I went to a talk lately that was mostly about something else, but the speaker came out with:

“If you only remember one thing from this talk, remember this. Everyone in this room who likes helping people, raise your hand.”

Every hand, or nearly every hand, went up.

“If you like asking other people for help, keep your hand up.”

Almost every hand went back down.

“As you can see, people like helping you. When you ask for help, you’re making them feel good, even if you don’t like asking.”

I’ve genuinely forgotten the rest of the presentation but I won’t forget that.

@morganth With respect, I disagree. Most people don't like helping people, they like being thought of as people who like helping people. Most people don't like asking for help, though, that is true. One of the many reasons that people don't like asking for help is that, when one does, one sees that people don't want to help, they want to be thought of as people who help if asked. They can get the satisfaction of being thought of as people who help without the inconvenience of helping so long as nobody asks them. It is the rare person who, when asked, actually helps enthusiastically. Note that this is, in my experience, when asking for the first time, I do my best not to ask people for help, let alone ask for help often. @Tamasg
@Tech Singer You also have to keep in mind that the speaker was addressing a specific audience. People who go to seminars and are into self-improvement are often the givers who want to make the world a better place. They tend to give more than take, which may not be typical of everyone. So when the speaker asked that question, the result is not surprising. If you were to ask a different group of people, you may get different results.

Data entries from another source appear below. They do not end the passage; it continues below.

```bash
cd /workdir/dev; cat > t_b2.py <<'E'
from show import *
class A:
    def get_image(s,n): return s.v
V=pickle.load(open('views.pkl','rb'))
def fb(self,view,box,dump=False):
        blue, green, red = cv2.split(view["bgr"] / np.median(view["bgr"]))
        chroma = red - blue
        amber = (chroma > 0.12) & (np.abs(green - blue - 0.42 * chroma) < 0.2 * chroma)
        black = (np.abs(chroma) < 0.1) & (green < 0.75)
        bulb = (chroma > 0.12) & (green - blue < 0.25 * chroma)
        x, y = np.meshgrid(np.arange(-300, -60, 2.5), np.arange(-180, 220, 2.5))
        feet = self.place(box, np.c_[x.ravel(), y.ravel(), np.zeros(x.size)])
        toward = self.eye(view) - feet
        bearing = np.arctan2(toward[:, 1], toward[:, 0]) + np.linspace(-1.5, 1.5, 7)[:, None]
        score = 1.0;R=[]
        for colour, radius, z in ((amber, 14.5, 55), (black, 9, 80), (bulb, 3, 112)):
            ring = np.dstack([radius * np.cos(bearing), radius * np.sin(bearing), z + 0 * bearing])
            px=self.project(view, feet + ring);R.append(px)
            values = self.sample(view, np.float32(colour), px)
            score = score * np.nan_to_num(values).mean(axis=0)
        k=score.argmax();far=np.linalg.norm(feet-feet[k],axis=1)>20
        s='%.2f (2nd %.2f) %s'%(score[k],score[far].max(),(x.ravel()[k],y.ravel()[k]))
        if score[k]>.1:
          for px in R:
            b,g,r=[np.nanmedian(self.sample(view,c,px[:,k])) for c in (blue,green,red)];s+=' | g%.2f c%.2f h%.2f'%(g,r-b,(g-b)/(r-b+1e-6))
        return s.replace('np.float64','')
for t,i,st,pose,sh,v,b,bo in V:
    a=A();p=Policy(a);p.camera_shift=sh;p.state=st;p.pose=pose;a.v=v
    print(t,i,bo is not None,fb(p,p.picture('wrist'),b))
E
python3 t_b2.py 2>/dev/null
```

In my experience, certain communities are exactly like you described, but there are also communities that are exactly like @morganth described.
@scott That's certainly possible. I was not considering anything about the talk @morganth attended only because I knew nothing about it, it might have been a work/corporate seminar, one for a particular group, something at a conference... I just saw it off the boost, as it were. It's very possible that other people would have answered the question differently. Having said that, it's worth keeping in mind that many people would answer that they wanted to help, only to be seen as giving that answer in any group. There is still, I'm pleased to say, a social stigma to saying "I'm in it for myself and not interested in anyone else, make what you want to of that". That has lessened recently, but it hasn't yet disappeared.
@Tech Singer True. Too many people pretend to be whatever makes them look good. But if we roll back the assumption that everyone would be willing to help you, I think the speaker still has a point. The people who genuinely want to help you are happy to help, but most of us push them away, either because we don't believe they really mean it or we don't want to inconvenience them. Close members of your family and perhaps your best friends, for example, might be more than willing to help you out if you asked. Other people, typically not so much, except perhaps in certain circumstances, like a natural disaster.